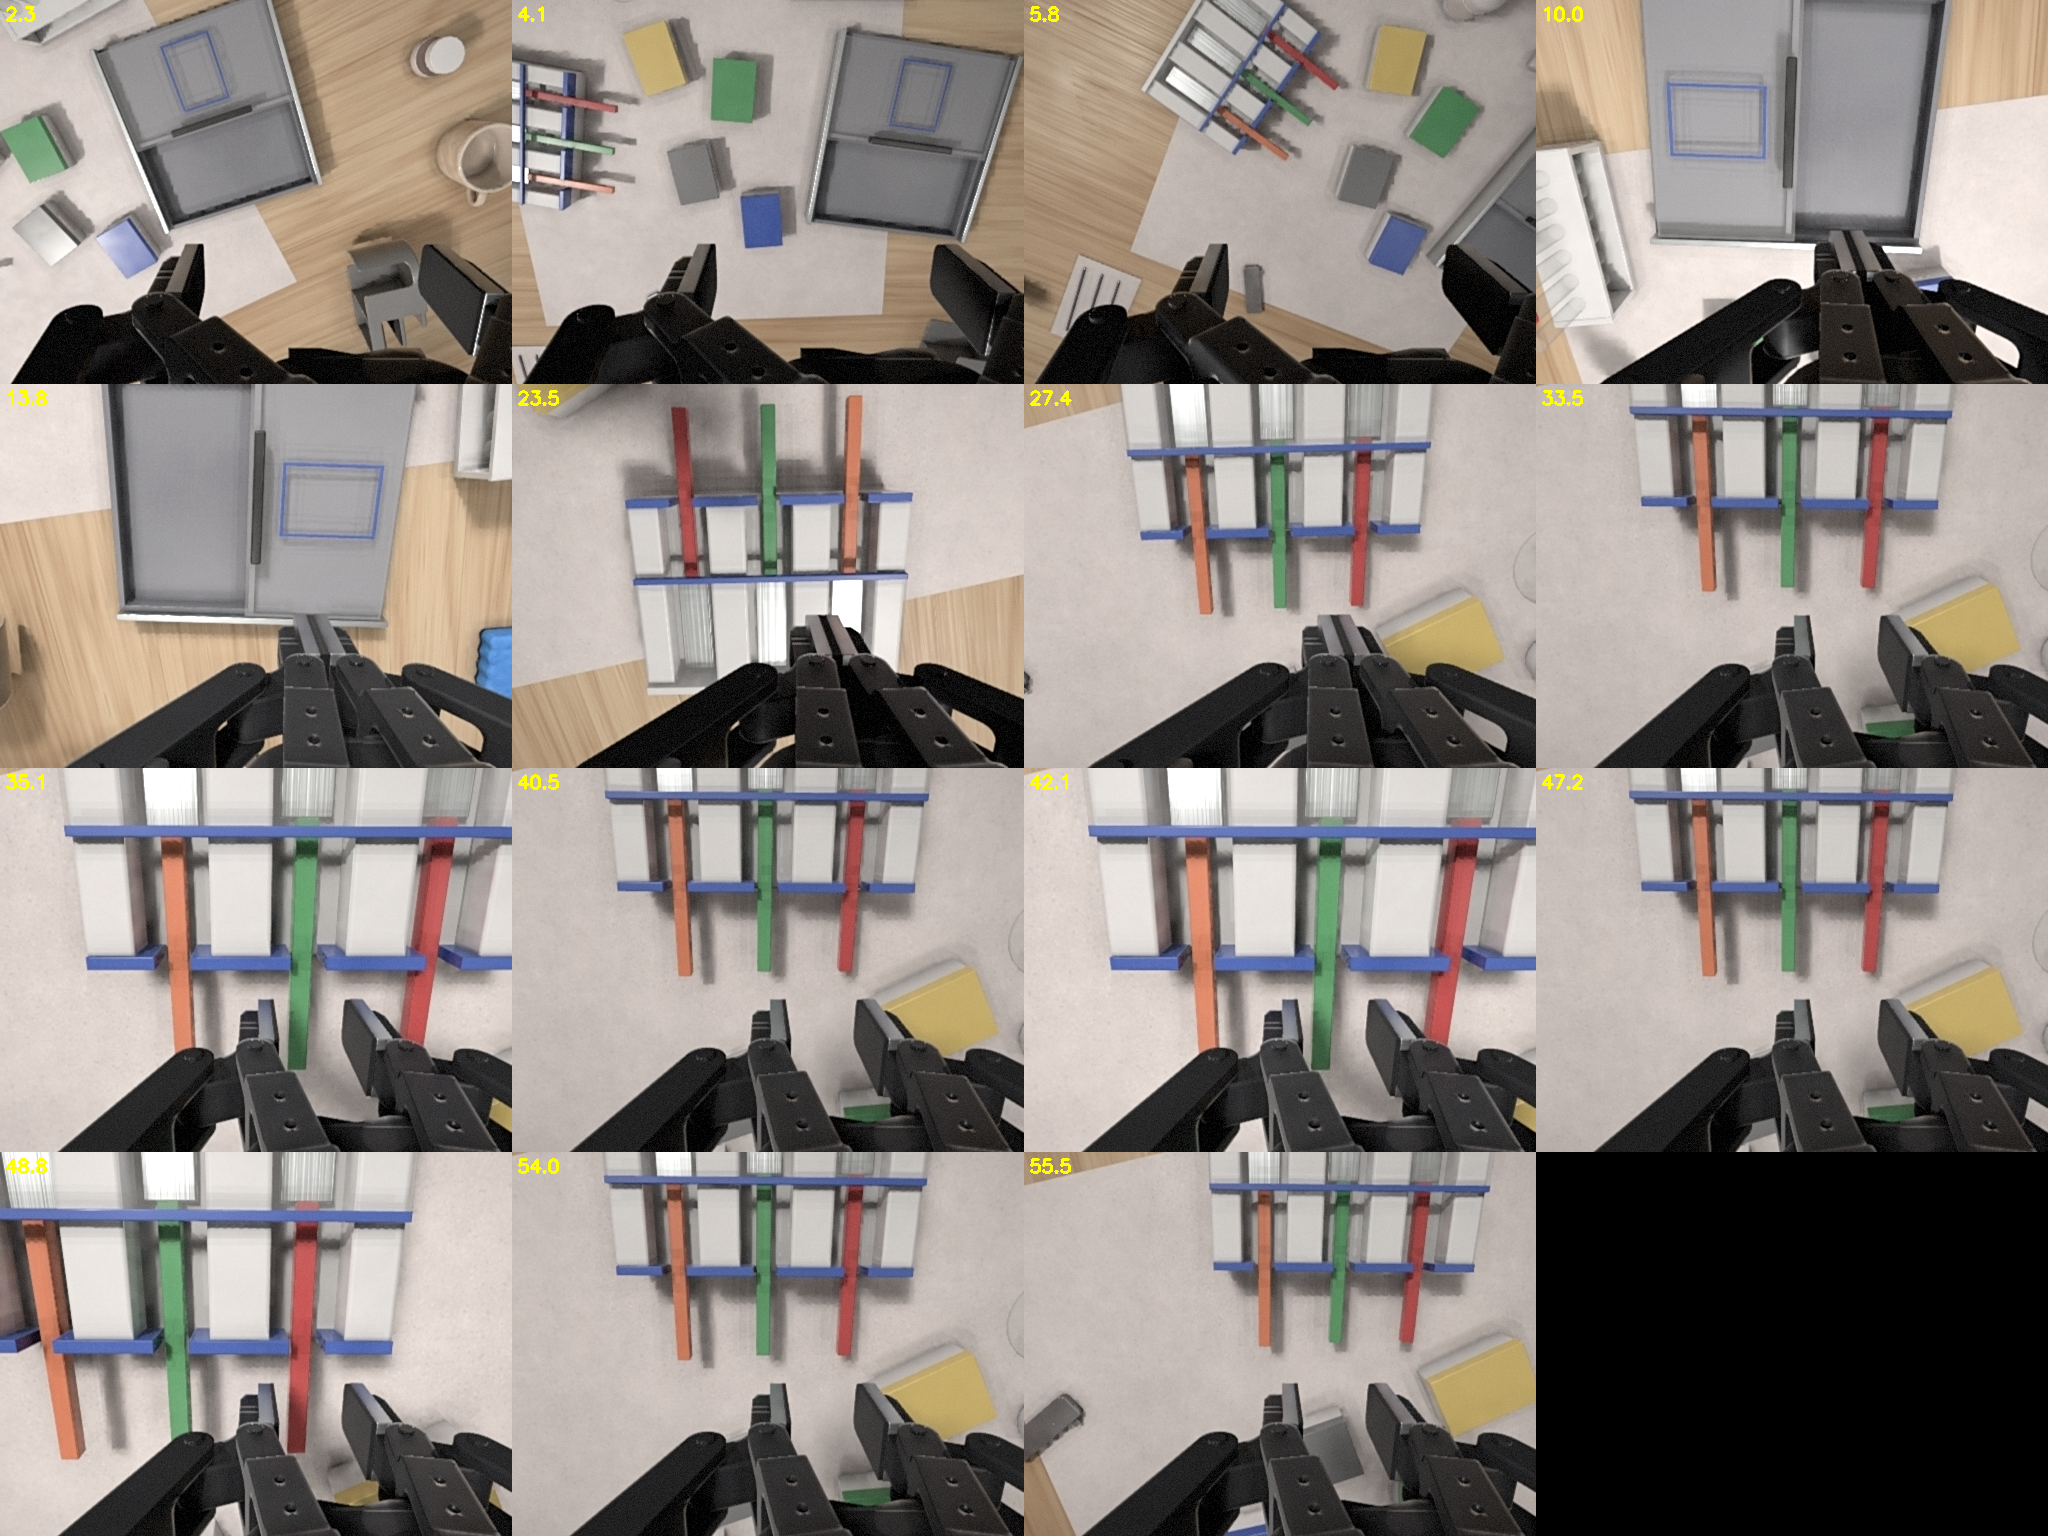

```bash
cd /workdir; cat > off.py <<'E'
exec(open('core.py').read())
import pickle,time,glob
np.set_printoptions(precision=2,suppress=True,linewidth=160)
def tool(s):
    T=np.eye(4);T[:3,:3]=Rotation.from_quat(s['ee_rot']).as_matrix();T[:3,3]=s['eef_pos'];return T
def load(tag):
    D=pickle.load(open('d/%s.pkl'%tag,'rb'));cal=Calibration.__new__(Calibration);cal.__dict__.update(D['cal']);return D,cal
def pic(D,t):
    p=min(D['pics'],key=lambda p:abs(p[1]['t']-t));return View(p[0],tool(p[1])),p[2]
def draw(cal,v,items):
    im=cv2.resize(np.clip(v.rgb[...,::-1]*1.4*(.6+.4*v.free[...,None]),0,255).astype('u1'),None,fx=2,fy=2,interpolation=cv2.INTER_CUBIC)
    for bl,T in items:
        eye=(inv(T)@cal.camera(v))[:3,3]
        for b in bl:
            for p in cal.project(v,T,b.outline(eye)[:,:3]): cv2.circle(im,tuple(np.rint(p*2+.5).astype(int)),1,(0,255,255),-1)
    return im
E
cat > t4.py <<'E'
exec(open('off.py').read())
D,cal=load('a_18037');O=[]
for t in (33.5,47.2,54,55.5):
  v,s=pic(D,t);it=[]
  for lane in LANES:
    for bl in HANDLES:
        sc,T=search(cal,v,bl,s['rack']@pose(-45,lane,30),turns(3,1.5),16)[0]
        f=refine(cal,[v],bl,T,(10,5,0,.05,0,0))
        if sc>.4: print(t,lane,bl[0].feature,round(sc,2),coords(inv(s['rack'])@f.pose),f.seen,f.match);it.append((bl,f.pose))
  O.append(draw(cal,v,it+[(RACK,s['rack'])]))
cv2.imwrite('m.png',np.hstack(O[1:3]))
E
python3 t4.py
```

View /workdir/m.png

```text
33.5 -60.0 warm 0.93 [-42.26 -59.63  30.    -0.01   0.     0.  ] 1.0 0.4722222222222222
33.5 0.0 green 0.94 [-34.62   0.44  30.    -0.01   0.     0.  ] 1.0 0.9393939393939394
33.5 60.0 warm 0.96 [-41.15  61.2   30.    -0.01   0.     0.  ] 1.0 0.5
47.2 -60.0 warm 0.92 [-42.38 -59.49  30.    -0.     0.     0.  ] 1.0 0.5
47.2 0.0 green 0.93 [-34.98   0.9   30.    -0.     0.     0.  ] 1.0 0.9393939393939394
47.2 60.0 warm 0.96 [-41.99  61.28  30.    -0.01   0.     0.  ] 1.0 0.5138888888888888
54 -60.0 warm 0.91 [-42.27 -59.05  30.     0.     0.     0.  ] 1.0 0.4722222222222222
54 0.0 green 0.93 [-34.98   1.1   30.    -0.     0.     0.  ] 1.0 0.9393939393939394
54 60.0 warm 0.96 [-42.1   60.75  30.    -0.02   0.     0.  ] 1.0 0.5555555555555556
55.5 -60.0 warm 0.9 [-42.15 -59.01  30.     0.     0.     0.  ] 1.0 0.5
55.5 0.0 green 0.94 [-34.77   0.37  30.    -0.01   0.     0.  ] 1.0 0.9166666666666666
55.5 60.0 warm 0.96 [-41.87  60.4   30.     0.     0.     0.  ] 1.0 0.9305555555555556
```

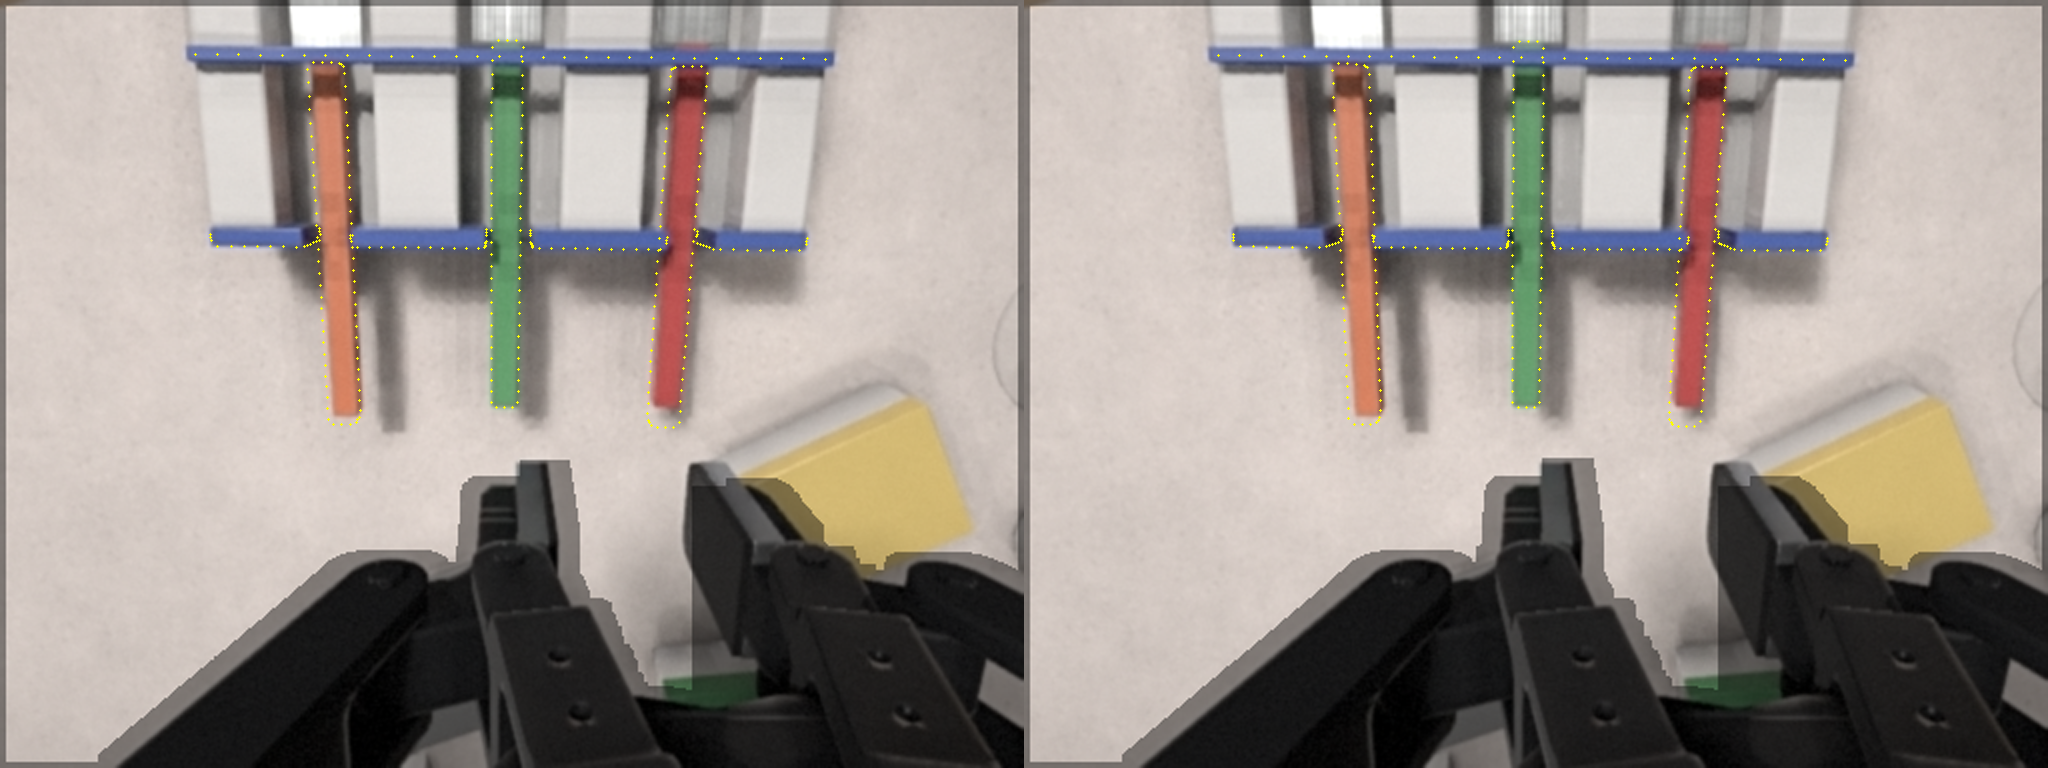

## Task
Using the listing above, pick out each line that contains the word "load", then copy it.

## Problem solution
def load(tag):
    D=pickle.load(open('d/%s.pkl'%tag,'rb'));cal=Calibration.__new__(Calibration);cal.__dict__.update(D['cal']);return D,cal
D,cal=load('a_18037');O=[]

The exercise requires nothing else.